Published: Fri 2 Sep 2011 03:21 PM
Black In Fashion Exhibition
A major exhibition that considers the questions of why and how black has become part of our identity as New Zealanders will pop-up in the Auckland Britomart precinct from 9 September to 24 October 2011.
The exhibition Black in Fashion: Wearing the Colour Black in New Zealand has been designed and realised by the New Zealand Fashion Museum, with Doris de Pont as curator. Timed to coincide with the Rugby World Cup, the exhibition is part of the REAL New Zealand Festival.
The exhibition breaks new ground as it is the first time the topic of “the wearing of black as part of our identity” has been explored in a museum exhibition.
While there is not a single event or specific date which marks New Zealand adopting the colour black as our own, the exhibition builds a picture whereby the viewer gets a sense of the evolution of a black New Zealand identity.
Black in Fashion incorporates a diverse array of garments and objects which are organised across a number of themes including: black in early New Zealand, black in sport, in music, in film, black in authority, black against authority, black from a Maori perspective, black in a rural view, and black in fashion.
The garments on display span a 120 year period and highlight not just how fashion has changed, but also how immigration and our changing relationship with the rest of the world has impacted on our sense of self and how that manifests itself in a developing New Zealand identity.
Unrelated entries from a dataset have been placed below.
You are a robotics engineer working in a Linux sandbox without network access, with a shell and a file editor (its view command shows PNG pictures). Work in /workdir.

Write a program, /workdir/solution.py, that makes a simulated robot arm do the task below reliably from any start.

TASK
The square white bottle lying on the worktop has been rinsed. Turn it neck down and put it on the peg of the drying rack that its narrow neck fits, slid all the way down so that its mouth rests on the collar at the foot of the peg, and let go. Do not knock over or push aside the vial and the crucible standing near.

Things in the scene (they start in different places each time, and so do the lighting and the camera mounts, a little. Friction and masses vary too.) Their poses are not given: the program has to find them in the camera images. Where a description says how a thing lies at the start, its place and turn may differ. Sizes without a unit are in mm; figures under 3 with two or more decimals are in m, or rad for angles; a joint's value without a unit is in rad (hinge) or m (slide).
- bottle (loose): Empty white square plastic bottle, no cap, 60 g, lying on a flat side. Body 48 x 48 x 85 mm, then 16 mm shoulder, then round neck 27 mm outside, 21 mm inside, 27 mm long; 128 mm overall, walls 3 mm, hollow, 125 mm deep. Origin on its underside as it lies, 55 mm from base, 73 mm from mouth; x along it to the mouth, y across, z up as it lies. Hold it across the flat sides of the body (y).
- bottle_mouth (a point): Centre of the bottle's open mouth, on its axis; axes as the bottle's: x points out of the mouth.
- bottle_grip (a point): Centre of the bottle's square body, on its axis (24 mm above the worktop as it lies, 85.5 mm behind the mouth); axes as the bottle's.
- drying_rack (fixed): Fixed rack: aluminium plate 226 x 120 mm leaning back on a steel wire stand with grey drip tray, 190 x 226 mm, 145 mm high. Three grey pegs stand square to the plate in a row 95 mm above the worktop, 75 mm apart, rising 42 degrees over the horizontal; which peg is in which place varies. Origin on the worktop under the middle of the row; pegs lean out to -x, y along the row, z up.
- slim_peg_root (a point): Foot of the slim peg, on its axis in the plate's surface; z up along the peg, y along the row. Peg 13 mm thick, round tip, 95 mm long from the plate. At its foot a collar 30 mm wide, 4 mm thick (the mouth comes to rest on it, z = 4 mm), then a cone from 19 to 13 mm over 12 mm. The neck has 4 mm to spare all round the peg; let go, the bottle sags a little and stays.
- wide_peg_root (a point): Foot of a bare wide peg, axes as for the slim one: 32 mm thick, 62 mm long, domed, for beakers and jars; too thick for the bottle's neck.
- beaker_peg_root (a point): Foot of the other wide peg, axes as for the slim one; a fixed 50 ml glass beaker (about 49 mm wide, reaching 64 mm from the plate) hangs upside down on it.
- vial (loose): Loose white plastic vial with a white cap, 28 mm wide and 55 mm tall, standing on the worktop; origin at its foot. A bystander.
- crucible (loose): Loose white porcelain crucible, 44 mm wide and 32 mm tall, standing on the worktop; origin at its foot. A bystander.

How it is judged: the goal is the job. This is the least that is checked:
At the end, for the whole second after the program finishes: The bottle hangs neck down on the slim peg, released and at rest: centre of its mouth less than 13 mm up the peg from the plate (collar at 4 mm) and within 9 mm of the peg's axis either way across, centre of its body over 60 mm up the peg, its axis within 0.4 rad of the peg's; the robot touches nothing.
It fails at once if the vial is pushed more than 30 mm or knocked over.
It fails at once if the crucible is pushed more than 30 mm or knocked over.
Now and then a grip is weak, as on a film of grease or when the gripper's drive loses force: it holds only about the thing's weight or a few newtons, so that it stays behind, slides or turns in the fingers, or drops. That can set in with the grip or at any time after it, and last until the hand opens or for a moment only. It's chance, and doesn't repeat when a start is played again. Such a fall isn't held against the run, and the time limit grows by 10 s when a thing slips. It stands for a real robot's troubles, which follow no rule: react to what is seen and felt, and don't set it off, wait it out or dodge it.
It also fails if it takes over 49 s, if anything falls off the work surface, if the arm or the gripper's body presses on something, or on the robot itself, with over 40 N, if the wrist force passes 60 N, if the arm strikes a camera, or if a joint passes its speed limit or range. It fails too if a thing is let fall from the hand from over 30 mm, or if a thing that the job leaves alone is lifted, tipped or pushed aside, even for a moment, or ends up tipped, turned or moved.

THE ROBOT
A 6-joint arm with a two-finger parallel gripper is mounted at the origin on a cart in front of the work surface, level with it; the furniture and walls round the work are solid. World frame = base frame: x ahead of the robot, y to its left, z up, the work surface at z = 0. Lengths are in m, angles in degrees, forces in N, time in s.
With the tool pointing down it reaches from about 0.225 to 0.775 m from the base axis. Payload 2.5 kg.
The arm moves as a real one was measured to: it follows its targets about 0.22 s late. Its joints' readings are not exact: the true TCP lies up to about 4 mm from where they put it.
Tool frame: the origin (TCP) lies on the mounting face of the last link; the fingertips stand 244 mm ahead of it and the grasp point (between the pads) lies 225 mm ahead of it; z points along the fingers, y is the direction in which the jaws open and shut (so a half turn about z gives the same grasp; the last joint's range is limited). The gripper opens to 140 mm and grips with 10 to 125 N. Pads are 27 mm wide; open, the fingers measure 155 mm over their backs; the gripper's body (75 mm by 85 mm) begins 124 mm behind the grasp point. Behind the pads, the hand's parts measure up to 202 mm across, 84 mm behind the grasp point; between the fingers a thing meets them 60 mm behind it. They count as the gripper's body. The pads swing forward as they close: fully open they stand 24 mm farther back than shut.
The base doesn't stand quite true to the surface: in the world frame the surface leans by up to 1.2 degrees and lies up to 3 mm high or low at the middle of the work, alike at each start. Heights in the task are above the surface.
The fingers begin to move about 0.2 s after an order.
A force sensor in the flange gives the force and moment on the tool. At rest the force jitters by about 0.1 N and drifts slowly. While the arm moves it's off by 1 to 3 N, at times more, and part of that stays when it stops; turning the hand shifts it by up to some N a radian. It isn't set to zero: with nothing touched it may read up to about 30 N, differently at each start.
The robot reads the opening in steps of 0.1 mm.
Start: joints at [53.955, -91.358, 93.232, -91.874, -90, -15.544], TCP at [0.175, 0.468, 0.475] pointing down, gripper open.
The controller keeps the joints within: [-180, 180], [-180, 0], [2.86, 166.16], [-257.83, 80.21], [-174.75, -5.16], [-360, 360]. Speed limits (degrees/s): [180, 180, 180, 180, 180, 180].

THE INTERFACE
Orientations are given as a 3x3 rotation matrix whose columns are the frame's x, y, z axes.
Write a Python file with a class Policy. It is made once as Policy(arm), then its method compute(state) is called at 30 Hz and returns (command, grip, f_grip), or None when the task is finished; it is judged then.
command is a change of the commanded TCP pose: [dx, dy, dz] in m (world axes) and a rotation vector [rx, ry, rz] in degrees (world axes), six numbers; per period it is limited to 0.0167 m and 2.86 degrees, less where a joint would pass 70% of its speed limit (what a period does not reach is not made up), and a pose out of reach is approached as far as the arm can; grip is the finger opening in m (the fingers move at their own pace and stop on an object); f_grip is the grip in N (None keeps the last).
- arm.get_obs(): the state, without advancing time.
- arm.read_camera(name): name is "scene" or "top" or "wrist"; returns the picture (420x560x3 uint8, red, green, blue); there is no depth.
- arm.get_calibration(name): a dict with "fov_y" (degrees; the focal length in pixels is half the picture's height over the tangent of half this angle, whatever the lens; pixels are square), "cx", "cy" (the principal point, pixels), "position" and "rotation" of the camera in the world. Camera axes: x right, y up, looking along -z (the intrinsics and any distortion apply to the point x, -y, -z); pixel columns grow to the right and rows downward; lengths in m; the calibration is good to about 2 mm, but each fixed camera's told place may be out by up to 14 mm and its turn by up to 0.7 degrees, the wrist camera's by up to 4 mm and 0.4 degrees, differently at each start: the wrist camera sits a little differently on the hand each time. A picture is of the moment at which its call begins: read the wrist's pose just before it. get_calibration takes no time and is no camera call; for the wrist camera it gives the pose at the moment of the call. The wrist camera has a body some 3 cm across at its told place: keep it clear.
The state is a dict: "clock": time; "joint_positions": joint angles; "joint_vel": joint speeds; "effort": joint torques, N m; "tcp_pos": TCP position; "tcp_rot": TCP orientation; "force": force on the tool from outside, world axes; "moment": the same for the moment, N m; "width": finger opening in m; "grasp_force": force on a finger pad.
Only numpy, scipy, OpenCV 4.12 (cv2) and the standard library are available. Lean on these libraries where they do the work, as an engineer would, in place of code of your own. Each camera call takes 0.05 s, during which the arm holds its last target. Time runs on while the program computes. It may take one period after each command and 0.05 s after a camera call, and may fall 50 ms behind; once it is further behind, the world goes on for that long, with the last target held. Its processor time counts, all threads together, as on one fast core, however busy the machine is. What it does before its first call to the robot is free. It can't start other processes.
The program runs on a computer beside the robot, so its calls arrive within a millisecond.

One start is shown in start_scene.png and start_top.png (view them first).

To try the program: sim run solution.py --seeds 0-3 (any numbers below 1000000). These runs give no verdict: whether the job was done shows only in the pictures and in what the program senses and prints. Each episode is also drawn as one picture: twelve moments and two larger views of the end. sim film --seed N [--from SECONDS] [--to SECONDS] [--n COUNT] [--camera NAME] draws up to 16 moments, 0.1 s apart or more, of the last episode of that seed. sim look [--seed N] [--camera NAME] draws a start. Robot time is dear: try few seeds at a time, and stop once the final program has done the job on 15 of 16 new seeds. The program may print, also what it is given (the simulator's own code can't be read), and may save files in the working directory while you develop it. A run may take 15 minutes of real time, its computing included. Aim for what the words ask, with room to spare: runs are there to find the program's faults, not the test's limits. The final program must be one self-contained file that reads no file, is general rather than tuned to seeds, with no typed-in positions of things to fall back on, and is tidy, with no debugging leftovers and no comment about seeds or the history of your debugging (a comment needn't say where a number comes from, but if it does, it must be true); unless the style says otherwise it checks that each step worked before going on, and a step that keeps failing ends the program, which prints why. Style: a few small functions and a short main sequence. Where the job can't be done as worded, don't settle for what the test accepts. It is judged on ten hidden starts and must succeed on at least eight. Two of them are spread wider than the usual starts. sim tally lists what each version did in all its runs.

A black Victorian dress dated from circa 1890, while made here, highlights New Zealand’s strong historical ties with Britain and our relationship to the dress codes and mores of Mother England. While another dress woven from harekeke and lurex threads for the Style Pasifika competition in 2007 gives a distinctly contemporary Maori twist to that fashion perennial, the little black dress. The ‘newest black’ is represented by a selection of garments from recent New Zealand fashion design graduates, who claim various ancestry such as Chinese and Palestinian, highlighting our growing ethnic diversity and an evolving fashion aesthetic.